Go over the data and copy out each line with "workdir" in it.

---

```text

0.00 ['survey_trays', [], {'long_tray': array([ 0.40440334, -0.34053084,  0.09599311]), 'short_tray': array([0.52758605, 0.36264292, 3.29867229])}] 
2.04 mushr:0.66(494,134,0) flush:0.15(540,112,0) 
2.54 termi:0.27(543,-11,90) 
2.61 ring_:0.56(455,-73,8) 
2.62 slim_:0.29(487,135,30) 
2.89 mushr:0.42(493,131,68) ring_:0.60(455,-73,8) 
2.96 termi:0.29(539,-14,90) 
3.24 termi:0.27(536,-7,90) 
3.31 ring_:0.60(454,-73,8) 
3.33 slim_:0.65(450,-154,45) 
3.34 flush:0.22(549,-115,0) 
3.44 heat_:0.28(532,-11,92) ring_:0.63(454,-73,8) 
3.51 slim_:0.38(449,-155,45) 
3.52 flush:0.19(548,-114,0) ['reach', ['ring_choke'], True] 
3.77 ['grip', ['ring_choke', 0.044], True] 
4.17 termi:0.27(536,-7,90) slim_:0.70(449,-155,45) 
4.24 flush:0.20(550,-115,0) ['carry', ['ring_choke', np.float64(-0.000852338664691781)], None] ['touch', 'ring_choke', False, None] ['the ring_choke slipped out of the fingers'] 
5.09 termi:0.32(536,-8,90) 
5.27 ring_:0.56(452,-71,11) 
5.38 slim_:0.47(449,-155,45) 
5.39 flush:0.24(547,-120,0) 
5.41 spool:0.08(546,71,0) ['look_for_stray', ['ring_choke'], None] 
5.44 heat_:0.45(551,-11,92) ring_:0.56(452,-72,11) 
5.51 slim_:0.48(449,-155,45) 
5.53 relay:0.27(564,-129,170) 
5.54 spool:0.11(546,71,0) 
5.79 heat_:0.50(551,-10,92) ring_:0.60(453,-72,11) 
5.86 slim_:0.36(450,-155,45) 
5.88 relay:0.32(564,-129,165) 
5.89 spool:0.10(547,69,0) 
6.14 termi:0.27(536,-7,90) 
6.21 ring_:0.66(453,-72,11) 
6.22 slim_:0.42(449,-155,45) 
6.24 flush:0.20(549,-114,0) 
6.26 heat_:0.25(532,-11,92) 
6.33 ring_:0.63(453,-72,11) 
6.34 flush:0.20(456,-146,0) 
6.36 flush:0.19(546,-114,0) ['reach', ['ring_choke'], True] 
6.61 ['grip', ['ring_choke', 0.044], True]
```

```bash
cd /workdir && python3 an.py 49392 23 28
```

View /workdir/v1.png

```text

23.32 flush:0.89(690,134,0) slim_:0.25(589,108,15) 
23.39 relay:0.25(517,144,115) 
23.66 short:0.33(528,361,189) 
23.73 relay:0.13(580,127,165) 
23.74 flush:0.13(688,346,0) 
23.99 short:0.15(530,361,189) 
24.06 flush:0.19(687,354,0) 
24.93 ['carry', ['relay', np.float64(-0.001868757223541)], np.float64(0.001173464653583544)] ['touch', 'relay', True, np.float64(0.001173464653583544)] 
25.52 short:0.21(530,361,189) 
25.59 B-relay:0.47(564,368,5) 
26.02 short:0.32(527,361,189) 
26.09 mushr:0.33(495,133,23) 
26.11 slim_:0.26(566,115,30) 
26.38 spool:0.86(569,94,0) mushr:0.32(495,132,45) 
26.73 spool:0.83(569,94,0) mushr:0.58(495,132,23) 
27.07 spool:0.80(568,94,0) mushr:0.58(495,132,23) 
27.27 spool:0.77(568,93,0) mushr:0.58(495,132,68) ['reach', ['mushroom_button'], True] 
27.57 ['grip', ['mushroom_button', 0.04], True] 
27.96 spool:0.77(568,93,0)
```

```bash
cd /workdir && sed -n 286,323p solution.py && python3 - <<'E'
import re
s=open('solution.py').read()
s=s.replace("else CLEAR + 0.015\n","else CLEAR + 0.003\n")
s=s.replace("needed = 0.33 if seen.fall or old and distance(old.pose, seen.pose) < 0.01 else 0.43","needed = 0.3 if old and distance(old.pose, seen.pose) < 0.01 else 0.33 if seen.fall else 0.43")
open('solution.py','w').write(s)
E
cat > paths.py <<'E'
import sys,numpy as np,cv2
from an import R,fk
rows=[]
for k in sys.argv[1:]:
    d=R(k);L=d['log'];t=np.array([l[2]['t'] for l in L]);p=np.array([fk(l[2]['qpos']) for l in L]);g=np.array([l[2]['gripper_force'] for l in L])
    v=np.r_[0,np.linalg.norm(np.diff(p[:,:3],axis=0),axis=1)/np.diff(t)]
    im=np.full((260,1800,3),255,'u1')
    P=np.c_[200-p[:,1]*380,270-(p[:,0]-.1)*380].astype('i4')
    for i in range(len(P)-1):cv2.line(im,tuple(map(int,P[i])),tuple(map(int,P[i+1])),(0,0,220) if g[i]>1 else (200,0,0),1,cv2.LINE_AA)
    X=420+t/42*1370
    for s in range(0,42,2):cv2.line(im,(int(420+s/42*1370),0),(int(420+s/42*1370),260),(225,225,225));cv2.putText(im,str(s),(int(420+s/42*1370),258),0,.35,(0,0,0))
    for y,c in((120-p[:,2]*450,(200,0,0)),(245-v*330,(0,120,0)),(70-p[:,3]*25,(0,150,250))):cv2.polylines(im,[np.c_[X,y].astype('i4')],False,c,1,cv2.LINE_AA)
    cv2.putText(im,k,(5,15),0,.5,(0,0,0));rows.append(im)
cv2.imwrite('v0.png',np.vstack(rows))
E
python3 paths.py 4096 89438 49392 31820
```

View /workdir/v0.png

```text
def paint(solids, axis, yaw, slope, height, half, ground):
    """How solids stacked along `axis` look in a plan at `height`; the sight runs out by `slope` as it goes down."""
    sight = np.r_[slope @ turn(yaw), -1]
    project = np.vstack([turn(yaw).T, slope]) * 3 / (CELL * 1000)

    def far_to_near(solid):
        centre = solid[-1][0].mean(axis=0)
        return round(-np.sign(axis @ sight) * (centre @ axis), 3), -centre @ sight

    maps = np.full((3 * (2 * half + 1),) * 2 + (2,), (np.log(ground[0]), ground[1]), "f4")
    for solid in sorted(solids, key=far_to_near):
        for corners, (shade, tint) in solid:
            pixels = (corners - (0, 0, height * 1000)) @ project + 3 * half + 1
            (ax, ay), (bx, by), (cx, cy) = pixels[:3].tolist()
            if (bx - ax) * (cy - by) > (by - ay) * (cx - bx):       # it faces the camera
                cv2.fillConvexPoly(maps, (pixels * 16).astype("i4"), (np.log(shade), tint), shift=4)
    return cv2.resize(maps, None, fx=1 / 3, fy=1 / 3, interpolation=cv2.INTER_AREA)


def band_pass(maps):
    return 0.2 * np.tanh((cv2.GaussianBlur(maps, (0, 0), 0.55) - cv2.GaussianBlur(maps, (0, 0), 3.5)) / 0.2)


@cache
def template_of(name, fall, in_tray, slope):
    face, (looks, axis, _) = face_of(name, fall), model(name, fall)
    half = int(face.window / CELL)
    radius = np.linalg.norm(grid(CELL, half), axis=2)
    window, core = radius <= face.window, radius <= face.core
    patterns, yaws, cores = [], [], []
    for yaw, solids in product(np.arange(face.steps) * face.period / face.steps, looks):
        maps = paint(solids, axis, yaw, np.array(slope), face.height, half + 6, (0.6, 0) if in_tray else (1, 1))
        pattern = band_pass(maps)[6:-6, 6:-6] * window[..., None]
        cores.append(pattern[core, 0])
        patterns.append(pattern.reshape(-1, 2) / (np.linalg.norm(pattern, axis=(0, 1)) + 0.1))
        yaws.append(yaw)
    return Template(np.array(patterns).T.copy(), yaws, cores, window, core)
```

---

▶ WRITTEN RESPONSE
cd /workdir && python3 an.py 49392 23 28
View /workdir/v1.png
cd /workdir && sed -n 286,323p solution.py && python3 - <<'E'
View /workdir/v0.png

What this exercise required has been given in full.